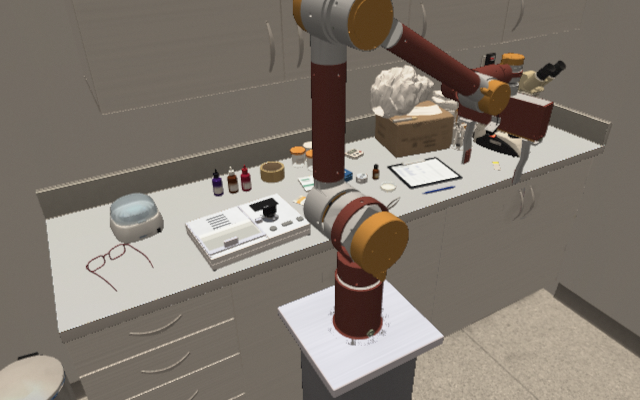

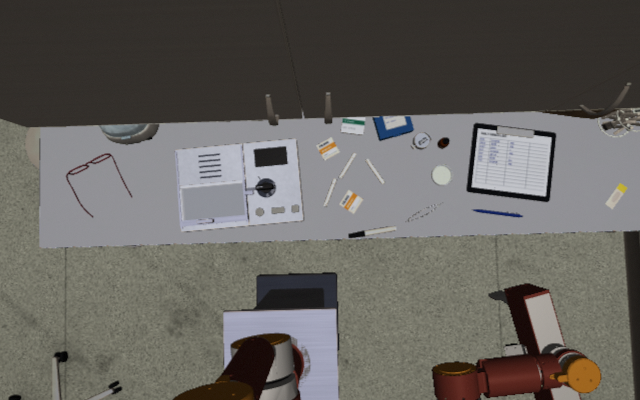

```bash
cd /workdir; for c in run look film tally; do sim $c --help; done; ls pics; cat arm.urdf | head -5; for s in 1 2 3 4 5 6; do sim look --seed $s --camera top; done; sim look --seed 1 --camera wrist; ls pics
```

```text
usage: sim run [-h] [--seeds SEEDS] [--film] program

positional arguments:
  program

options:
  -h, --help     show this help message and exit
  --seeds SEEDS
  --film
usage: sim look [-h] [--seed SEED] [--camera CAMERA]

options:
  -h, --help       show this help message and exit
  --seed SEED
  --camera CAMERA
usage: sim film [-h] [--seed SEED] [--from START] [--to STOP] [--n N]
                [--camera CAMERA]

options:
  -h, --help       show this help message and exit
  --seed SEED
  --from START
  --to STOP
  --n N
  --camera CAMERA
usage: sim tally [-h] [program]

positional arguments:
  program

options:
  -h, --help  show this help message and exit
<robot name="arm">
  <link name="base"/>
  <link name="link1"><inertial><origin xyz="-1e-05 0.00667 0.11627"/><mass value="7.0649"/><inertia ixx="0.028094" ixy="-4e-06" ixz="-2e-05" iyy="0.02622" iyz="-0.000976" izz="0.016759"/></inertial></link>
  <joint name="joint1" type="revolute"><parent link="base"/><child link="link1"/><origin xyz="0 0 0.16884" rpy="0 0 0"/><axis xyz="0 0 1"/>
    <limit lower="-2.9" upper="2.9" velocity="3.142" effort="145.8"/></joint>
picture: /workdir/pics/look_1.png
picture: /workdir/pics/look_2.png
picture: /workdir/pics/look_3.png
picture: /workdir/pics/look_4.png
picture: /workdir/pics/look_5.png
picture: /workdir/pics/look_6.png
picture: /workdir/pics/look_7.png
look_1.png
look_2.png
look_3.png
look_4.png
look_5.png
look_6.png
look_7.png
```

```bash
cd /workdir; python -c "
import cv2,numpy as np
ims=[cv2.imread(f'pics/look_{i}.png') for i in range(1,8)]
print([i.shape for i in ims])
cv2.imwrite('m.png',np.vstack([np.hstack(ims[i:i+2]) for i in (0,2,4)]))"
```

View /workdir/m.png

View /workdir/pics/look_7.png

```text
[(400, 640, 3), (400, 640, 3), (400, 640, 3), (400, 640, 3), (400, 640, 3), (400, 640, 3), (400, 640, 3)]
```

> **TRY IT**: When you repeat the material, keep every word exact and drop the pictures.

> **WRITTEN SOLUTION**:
```bash
cd /workdir; for c in run look film tally; do sim $c --help; done; ls pics; cat arm.urdf | head -5; for s in 1 2 3 4 5 6; do sim look --seed $s --camera top; done; sim look --seed 1 --camera wrist; ls pics
```

```text
usage: sim run [-h] [--seeds SEEDS] [--film] program

positional arguments:
  program

options:
  -h, --help     show this help message and exit
  --seeds SEEDS
  --film
usage: sim look [-h] [--seed SEED] [--camera CAMERA]

options:
  -h, --help       show this help message and exit
  --seed SEED
  --camera CAMERA
usage: sim film [-h] [--seed SEED] [--from START] [--to STOP] [--n N]
                [--camera CAMERA]

options:
  -h, --help       show this help message and exit
  --seed SEED
  --from START
  --to STOP
  --n N
  --camera CAMERA
usage: sim tally [-h] [program]

positional arguments:
  program

options:
  -h, --help  show this help message and exit
<robot name="arm">
  <link name="base"/>
  <link name="link1"><inertial><origin xyz="-1e-05 0.00667 0.11627"/><mass value="7.0649"/><inertia ixx="0.028094" ixy="-4e-06" ixz="-2e-05" iyy="0.02622" iyz="-0.000976" izz="0.016759"/></inertial></link>
  <joint name="joint1" type="revolute"><parent link="base"/><child link="link1"/><origin xyz="0 0 0.16884" rpy="0 0 0"/><axis xyz="0 0 1"/>
    <limit lower="-2.9" upper="2.9" velocity="3.142" effort="145.8"/></joint>
picture: /workdir/pics/look_1.png
picture: /workdir/pics/look_2.png
picture: /workdir/pics/look_3.png
picture: /workdir/pics/look_4.png
picture: /workdir/pics/look_5.png
picture: /workdir/pics/look_6.png
picture: /workdir/pics/look_7.png
look_1.png
look_2.png
look_3.png
look_4.png
look_5.png
look_6.png
look_7.png
```

```bash
cd /workdir; python -c "
import cv2,numpy as np
ims=[cv2.imread(f'pics/look_{i}.png') for i in range(1,8)]
print([i.shape for i in ims])
cv2.imwrite('m.png',np.vstack([np.hstack(ims[i:i+2]) for i in (0,2,4)]))"
```

View /workdir/m.png

View /workdir/pics/look_7.png

```text
[(400, 640, 3), (400, 640, 3), (400, 640, 3), (400, 640, 3), (400, 640, 3), (400, 640, 3), (400, 640, 3)]
```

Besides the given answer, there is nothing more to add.